Mind Matters — An Interview with Eva Gabrielsson

Re-investing in life for Eva Gabrielsson may be part of her journey through grief after the death of her life partner Stieg Larsson. As readers may recall, Stieg Larsson is the Swedish author of the Millennium Trilogy, whose books are known in this country as the Girl with the Dragon Tattoo, The Girl Who Played With Fire, and The Girl Who Kicked the Hornet’s Nest.

To set the record straight about who Stieg Larsson was and to stand again in her own life and with her own voice, Eva Gabrielsson has written a memoir “There Are Things I Want You To Know” About Stieg Larsson and Me. Presently, Gabrielsson is on tour in the U.S. Prior to her arrival in Philadelphia, I spoke with her by phone.

Gabrielsson and Larsson both lived a life of activism to defend social causes, and she is quick to point out that the trilogy was not written as escapist crime fiction. She notes in her book how “every violent act in The Millennium Trilogy was inspired by real murders described in police reports.” Larsson’s message, as is Gabrielsson’s, is the empowerment of women against a patriarchy which is hateful of them.

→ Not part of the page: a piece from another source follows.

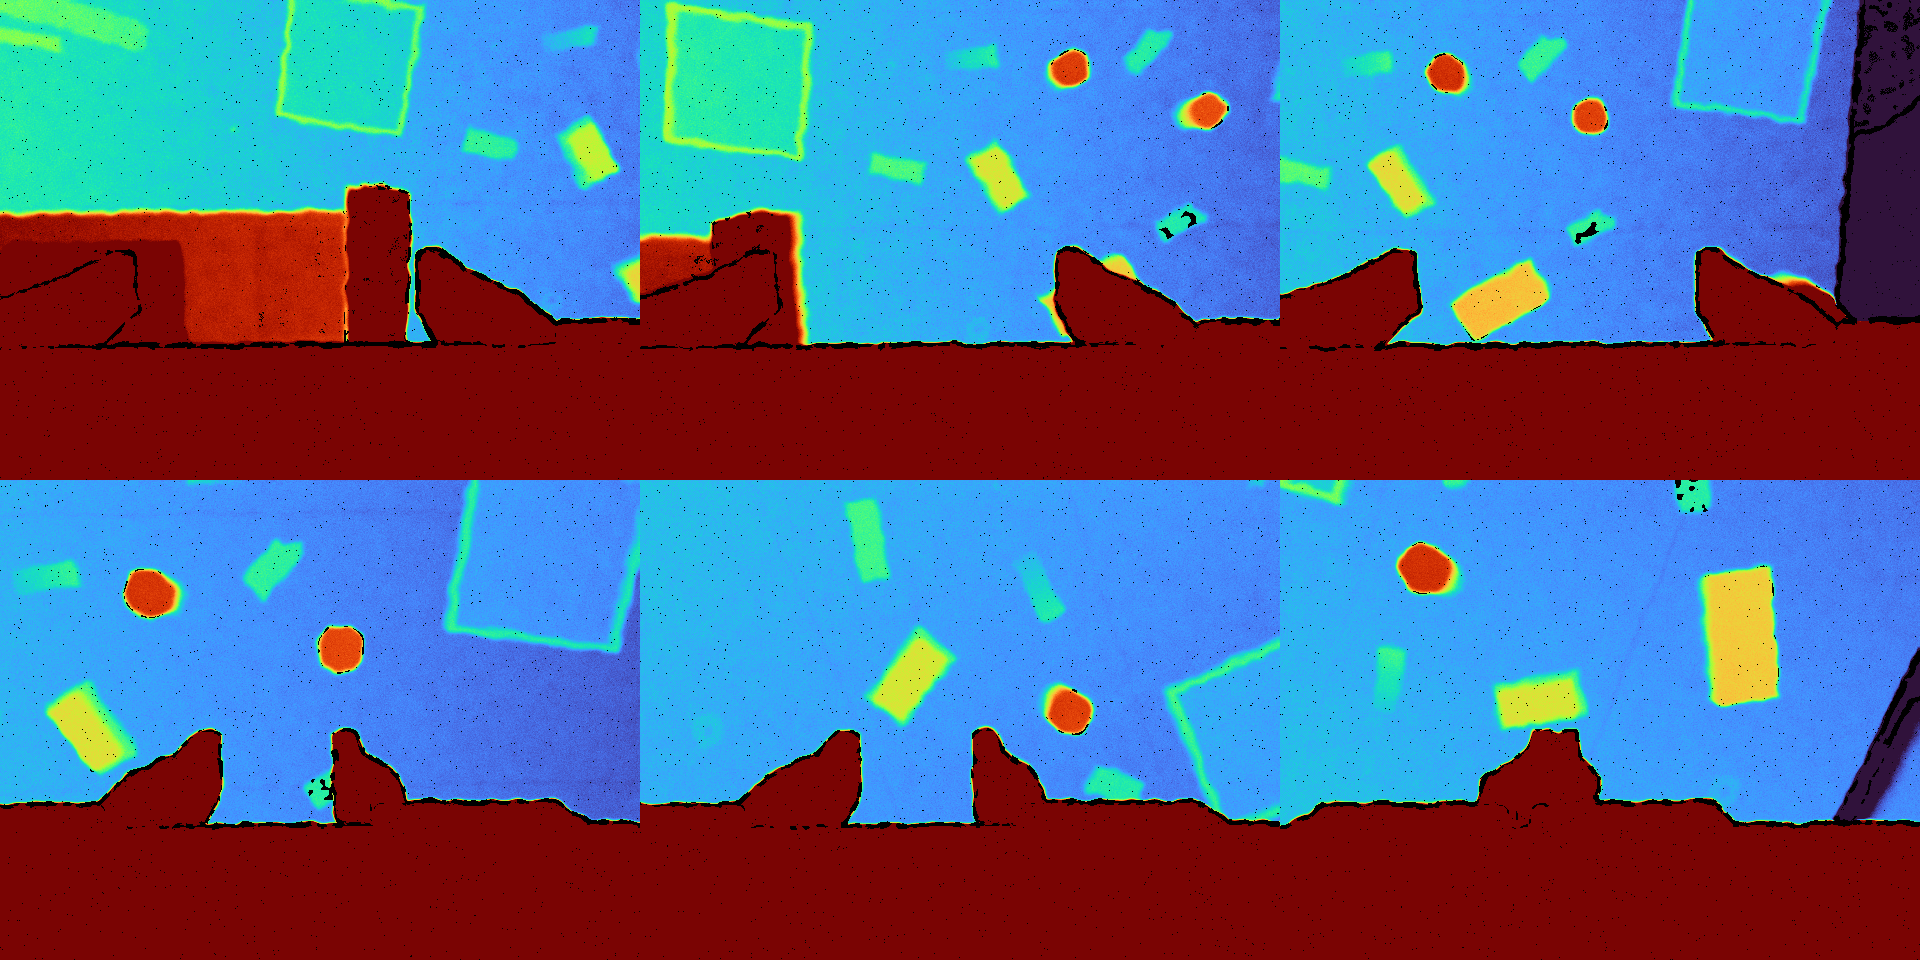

And the patriarchy is not bound by any particular culture or nationality or “race” or religion: Larsson, says Gabrielsson, decried how certain crimes against women were differentiated as “cultural” or “ordinary.” Larsson’s point was that whether a young woman is murdered by her boyfriend or in a so-called “honor” killing by her father, both women are victims of patriarchal oppression. Furthermore, domestic violence knows no social, cultural, or economic boundary. Or, as the Swedish title of Larsson’s first book bluntly states: it is about Men Who Hate Women.

Gabrielsson reminds us of this first book’s title and how the English translations, entitled “Girl” with the Dragon Tattoo co-opts and minimizes the strong message that the Millennium Trilogy portrays. She also notes that critics and politicians and the culture shun the feminist message and just see the books to be about an investigative journalist fighting neo-Nazis. What is lost with these critics is that part and parcel of the Nazi belief system is the denigration of women. Nevertheless, she believes that the Millennium Trilogy has empowered many women. She relates how one teenager approached her with her personal story of how the books saved her life, by giving her the courage to fight back.

According to Gabrielsson, Larsson always fought for women and was collaborative with them. So it would seem that Larsson, the quintessential male feminist, would want Eva Gabrielsson to find her own voice and shine in her own light, never to be forgotten for her own work in creating a just society where women are no longer hated by men.

Eva Gabrielsson appears tonight (Thursday, May 31, 2012) in Philadelphia, at the Free Library, 1901 Vine Street, 7:30 pm. (See freelibrary.org/authorevents.)